Tuesday, August 7, 2012

Nostalgia as Condemnation

Amazing author and extraordinary speaker Laurie Halse Anderson has challenged her readers to write 15 minutes a day for the entirety of August. Not sure if I'll actually accomplish it, but I intend to try, and post the results here.

I recently attended a panel discussion on children and technology, and had the unfortunate luck to sit next to an overbearing grandmother who spent most of the talk rocking violently in her seat, bursting with the need to expound on how SHE certainly didn’t grow up with technology, nor did her children, oh no no no, and they all had a perfectly lovely childhood so why do we need to RUIN childhood for children with all this confounded technology?
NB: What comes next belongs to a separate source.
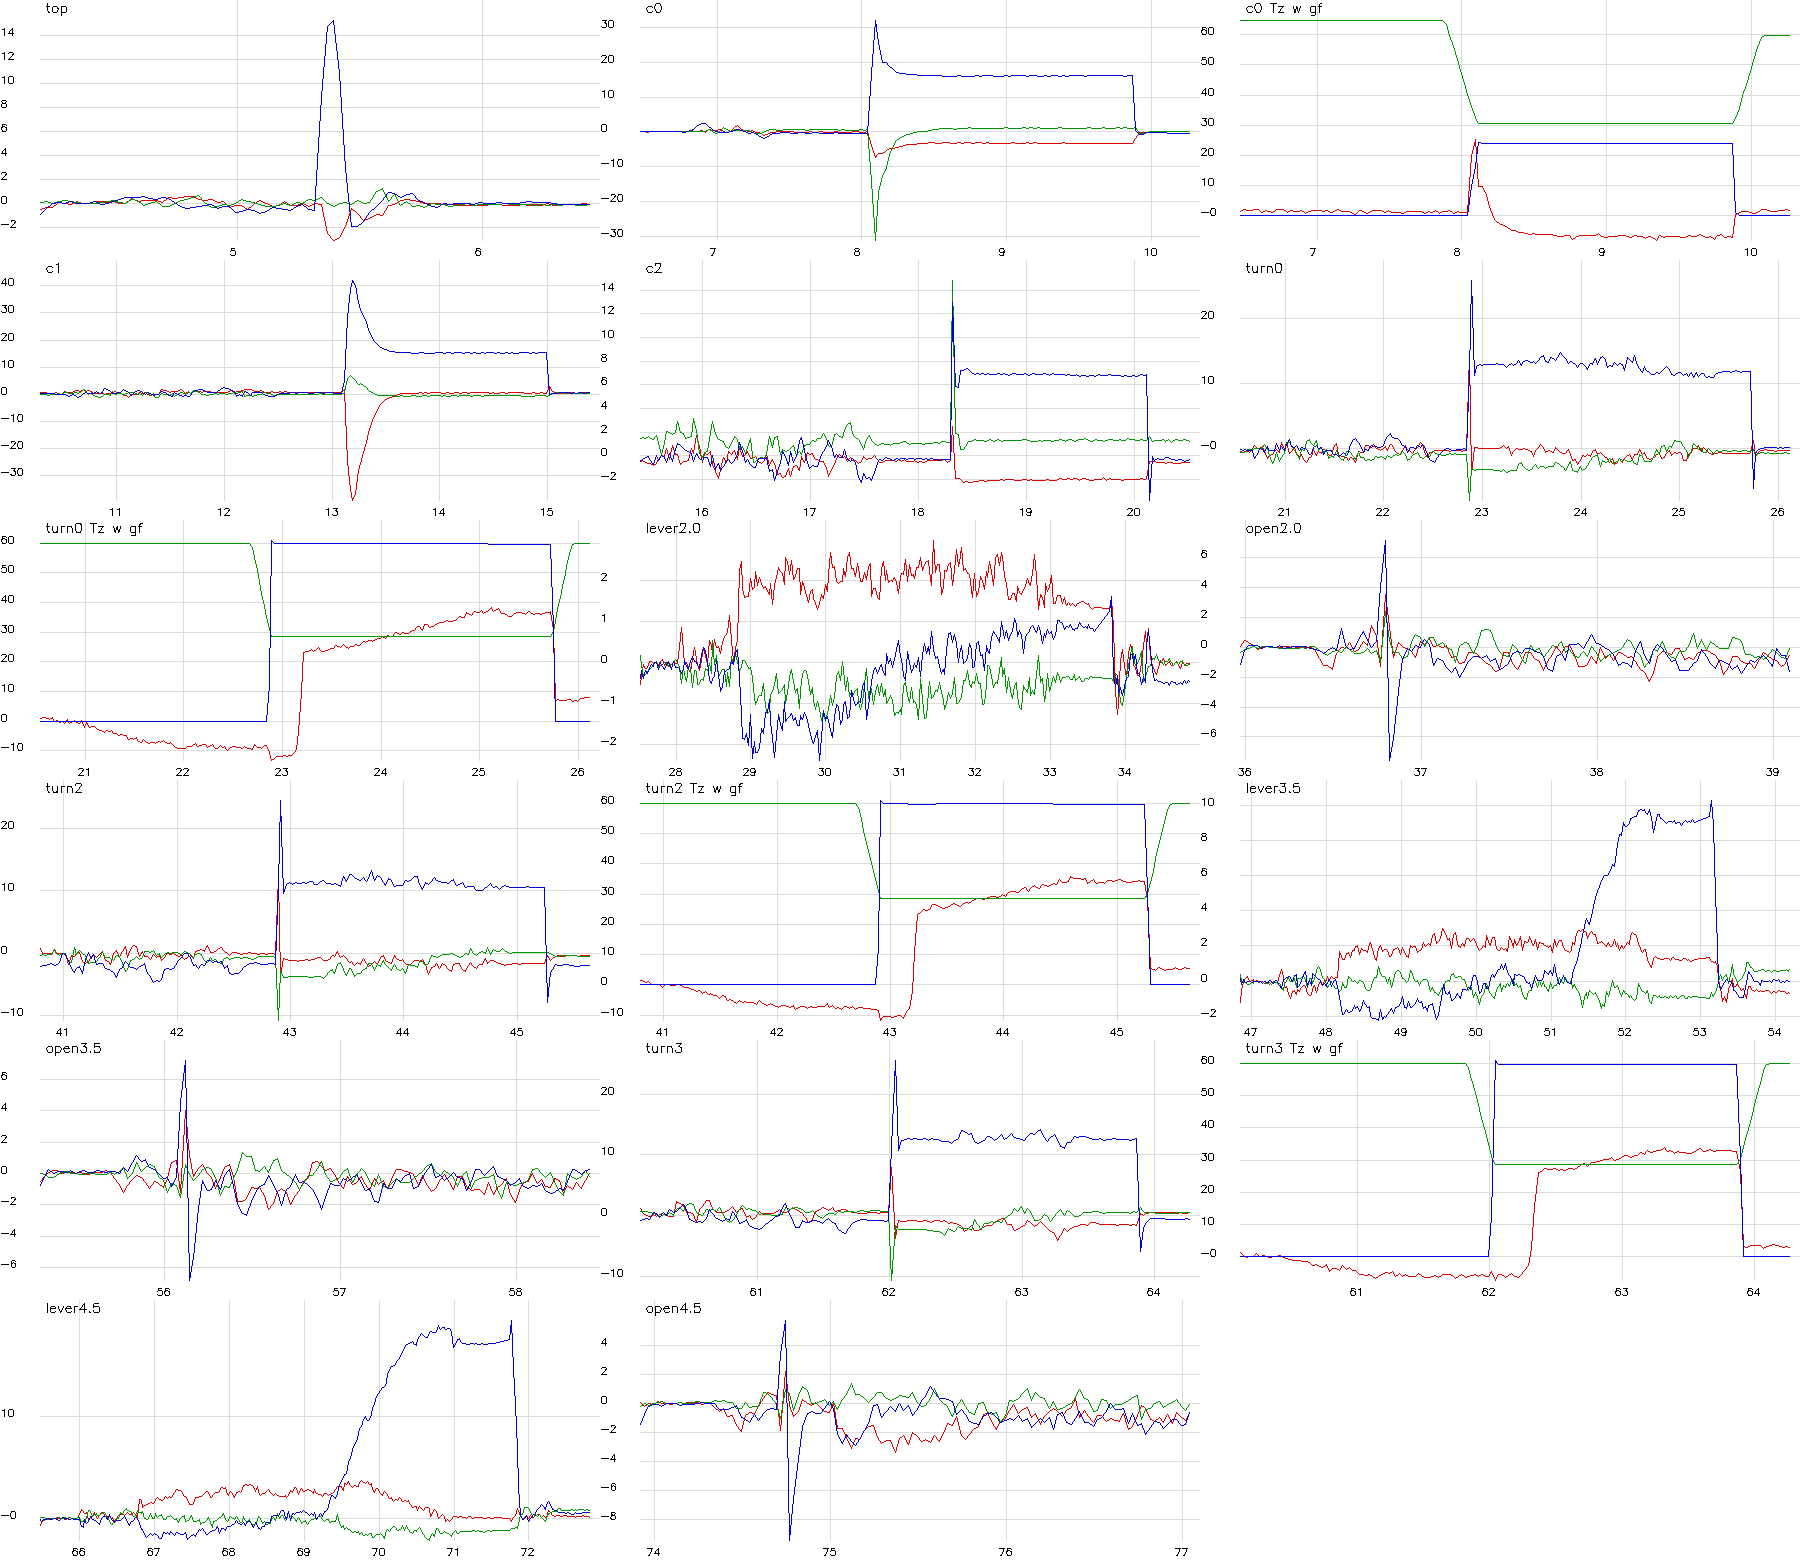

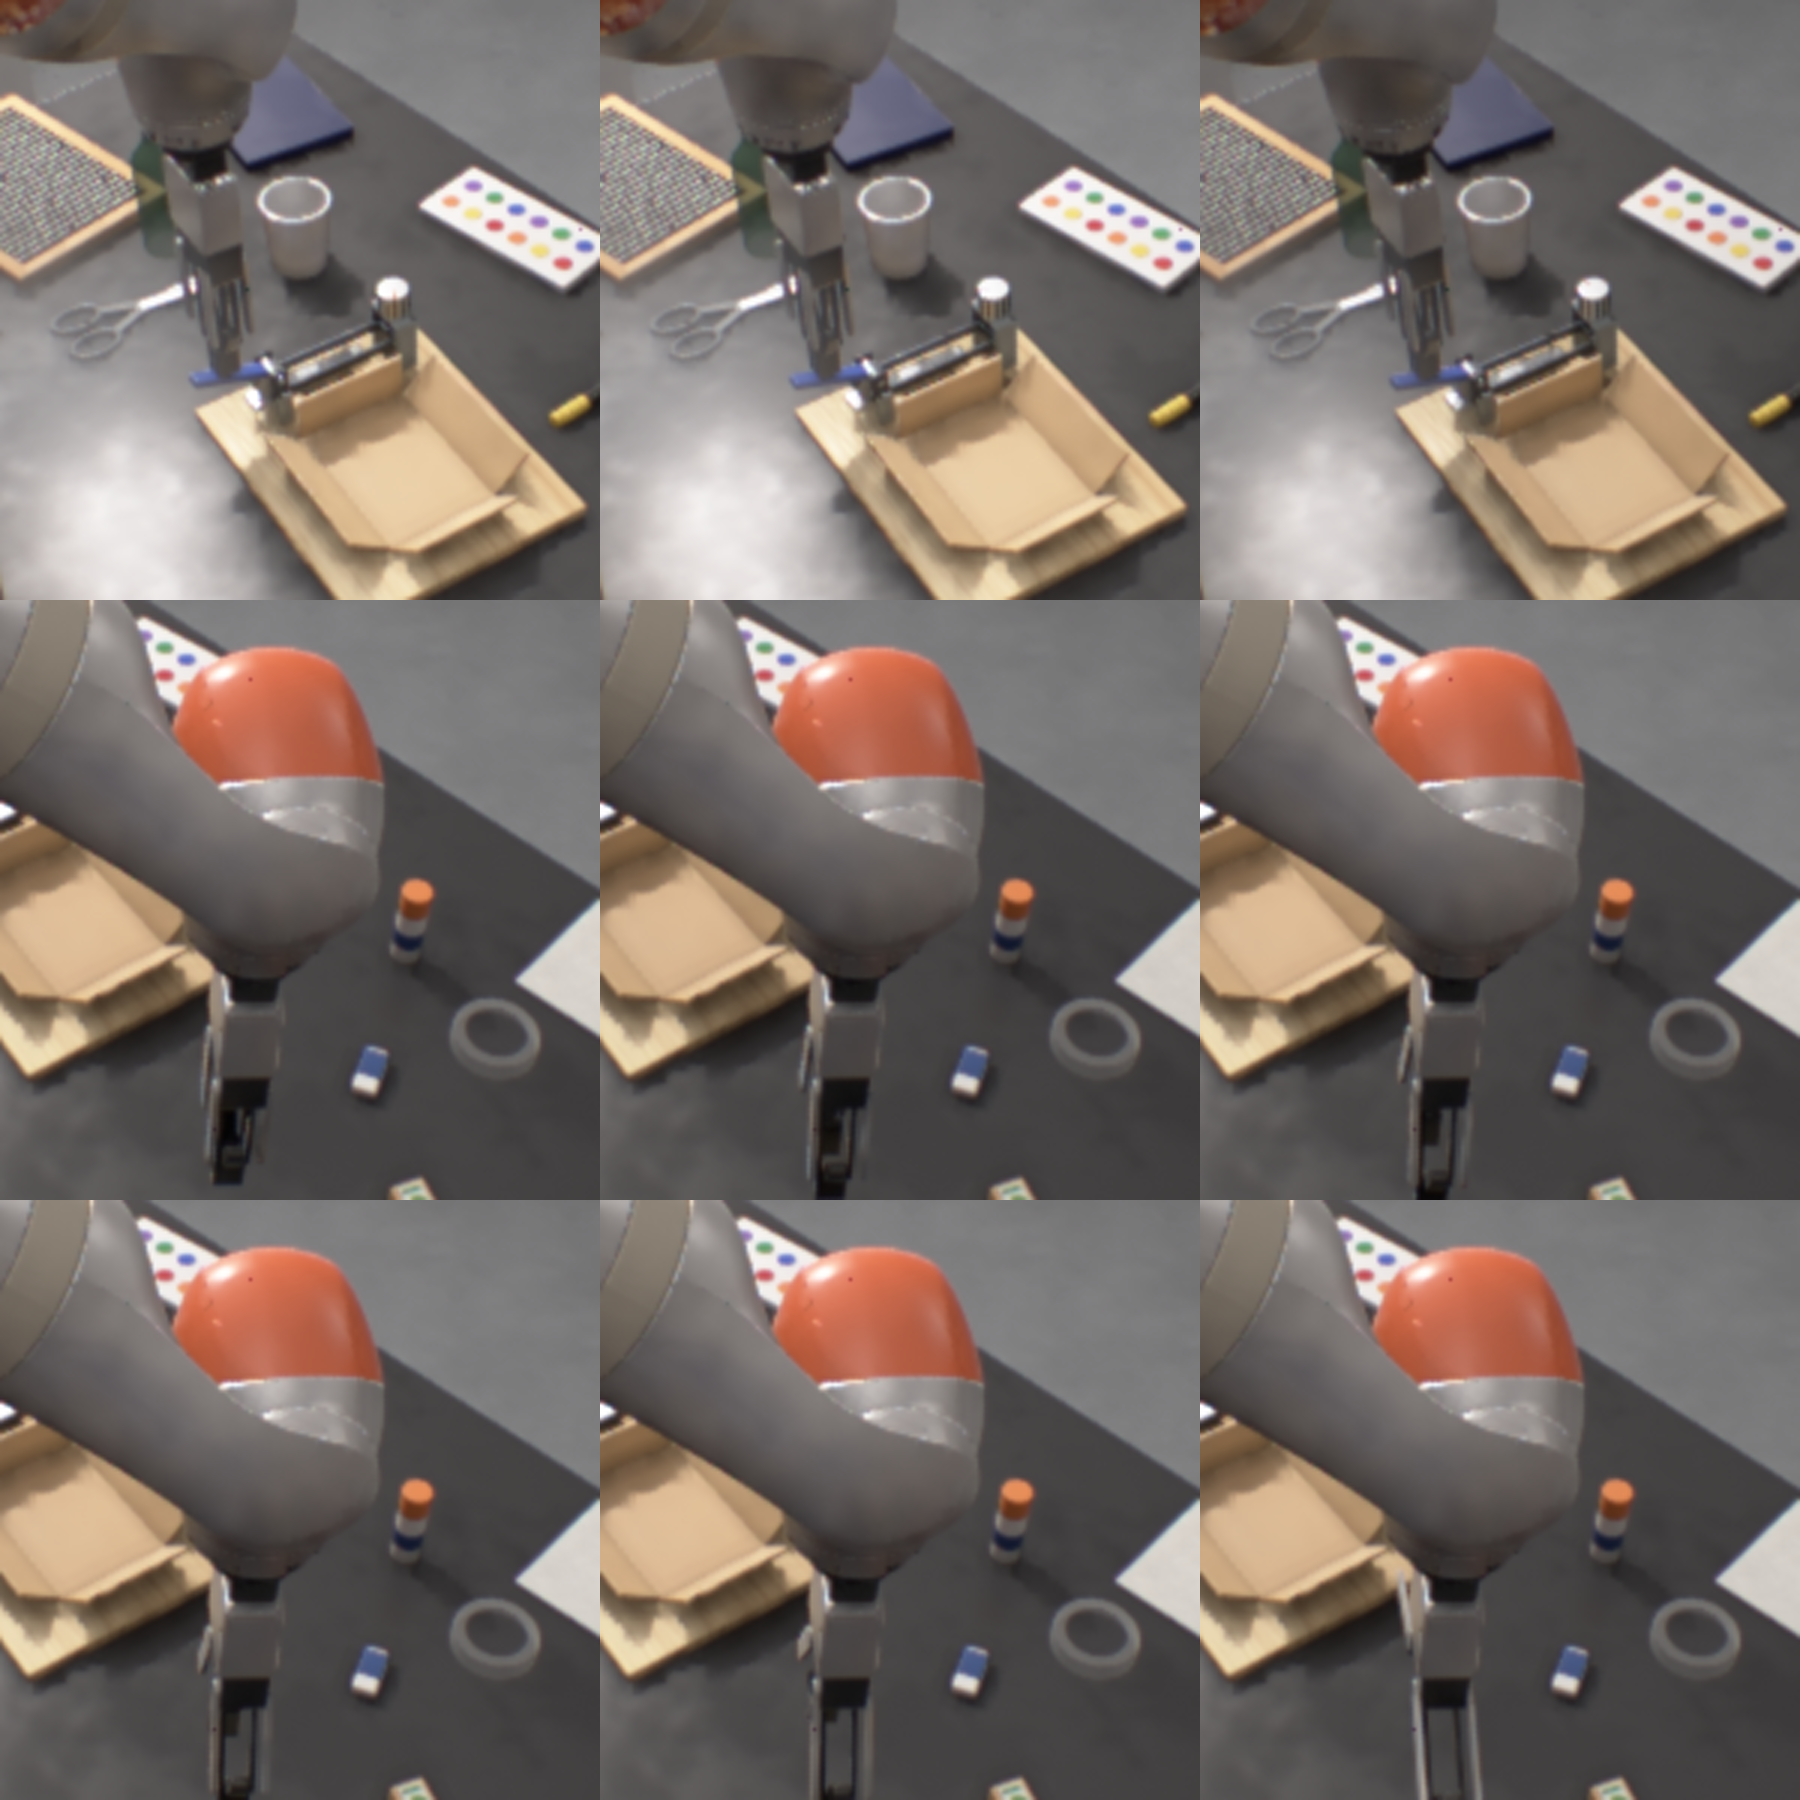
I spent the panel being very angry with her, though I couldn’t quite pin down why. Why did it matter to me what this woman, whose name I didn’t even know, thought and felt about technology? Why did it affect me at all?

This same feeling has plagued me during any conversation where reminiscing turns into condemning the present. I’m not talking about the “Oh, remember how we used to slide down the stairs in a sleeping bag?” or “I loved that one show, Dungeons and Dragons!” conversations, but rather the “Pfft, you’re too young to remember the good old days” and “Man, cartoons today suck! They were way better when I was a kid!” conversations. (FYI: no, they weren’t better. We loved them because we were 5. Watch them now. They’re weird as hell.)

But why do these conversations make me grumpy? What is it about people talking about the past as a perfect time that drives me crazy and prompts me to defend the present like it’s my homeland or something? This is a question I’ve been grappling with for awhile now, and I think I’ve finally figured it out.  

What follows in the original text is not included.